She thought back. “I guess I was born here. I don’t remember anywhere else, before the accident.”

Pigeon stopped and looked at her. “So you were living out here when—”

Emily grimaced. “Yeah. We got evacuated along with everyone else. I barely remember, it was so fuckin’ long ago.” The snow falling in summer, glazing the windowsill, chalky and bitter on her tongue, she had giggled and shrieked with delight and run to show her best friend. Alicia had been her name, maybe. 

“Christ, you never told me that! What was it like?” Pigeon had a look on his face almost like hunger. She wondered if everything she said to him now would end up in the zine he was writing.

“Not very incredible at all, honestly. They put us on some buses and we never came back.

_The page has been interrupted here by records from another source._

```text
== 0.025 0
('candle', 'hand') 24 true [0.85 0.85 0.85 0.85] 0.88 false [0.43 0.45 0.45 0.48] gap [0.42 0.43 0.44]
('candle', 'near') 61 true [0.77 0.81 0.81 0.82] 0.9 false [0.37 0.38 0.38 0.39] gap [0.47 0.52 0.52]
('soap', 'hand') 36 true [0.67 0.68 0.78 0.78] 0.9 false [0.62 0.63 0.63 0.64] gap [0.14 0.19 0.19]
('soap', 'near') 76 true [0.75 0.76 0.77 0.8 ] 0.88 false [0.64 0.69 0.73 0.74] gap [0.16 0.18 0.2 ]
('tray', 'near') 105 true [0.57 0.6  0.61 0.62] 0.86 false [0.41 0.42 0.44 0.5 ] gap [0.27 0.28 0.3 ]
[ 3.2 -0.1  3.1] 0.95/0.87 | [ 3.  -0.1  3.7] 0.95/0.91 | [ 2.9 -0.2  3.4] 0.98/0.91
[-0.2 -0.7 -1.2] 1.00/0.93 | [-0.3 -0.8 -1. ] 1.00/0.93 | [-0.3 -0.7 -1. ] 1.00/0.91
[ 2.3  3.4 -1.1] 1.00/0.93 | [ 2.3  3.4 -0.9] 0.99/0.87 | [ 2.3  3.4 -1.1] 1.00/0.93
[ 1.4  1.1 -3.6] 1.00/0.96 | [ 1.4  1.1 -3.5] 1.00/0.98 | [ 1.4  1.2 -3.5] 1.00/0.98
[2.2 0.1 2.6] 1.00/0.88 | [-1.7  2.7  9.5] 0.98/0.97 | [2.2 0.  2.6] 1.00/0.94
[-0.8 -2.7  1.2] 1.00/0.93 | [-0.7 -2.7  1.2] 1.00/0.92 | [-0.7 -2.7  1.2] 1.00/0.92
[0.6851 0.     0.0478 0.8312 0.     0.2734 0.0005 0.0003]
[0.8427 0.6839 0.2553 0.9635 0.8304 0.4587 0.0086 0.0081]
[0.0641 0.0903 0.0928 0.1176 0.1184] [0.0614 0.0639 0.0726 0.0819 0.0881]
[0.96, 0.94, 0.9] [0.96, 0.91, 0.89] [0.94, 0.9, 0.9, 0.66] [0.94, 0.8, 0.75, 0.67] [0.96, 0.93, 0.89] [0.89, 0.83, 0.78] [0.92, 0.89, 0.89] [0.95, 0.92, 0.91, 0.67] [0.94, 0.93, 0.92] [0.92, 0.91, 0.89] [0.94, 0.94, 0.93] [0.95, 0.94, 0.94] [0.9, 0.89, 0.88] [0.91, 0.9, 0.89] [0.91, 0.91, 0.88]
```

That’s basically the whole story.” 

They passed an elk lounging in the grass by the side of the road. It looked at them dully, unbothered by their presence, its face a mass of swollen tumors.


Bancroft had a camera out and was filming the herd of buffalo. 

Hatchet had gone to pee on a bush, and when she returned, the large man was muttering into a microphone, panning the camera around to take in the prairie around them and the small army of bison that pawed at the dirt and snorted.

She slapped the device out of his hand. Its lens shattered on a rock. “The fuck are you doing?”

Startled, he squared up his burly frame against her slight one. “Why’d you do that for, huh?”

Her voice dropped an octave. “We are, right now, committing a federal crime, and you’re filming it? Video evidence alone could send us all to jail for a long time.”

“I can’t—I won’t—” he started to say. He sighed and picked up the broken camera. “It’s just that people deserve to know that this is being kept from them.”

“What are you talking about? It’s a disaster area.”

“Yeah but—” and his tone became conspiratorial­— “is it? Is there actually, probably, any danger still? Or is that just what the National Guard is telling us?”

Hatchet laughed out loud to the sky. “You think the government is lying about the radiation? You think I’m fucking lying to you?” 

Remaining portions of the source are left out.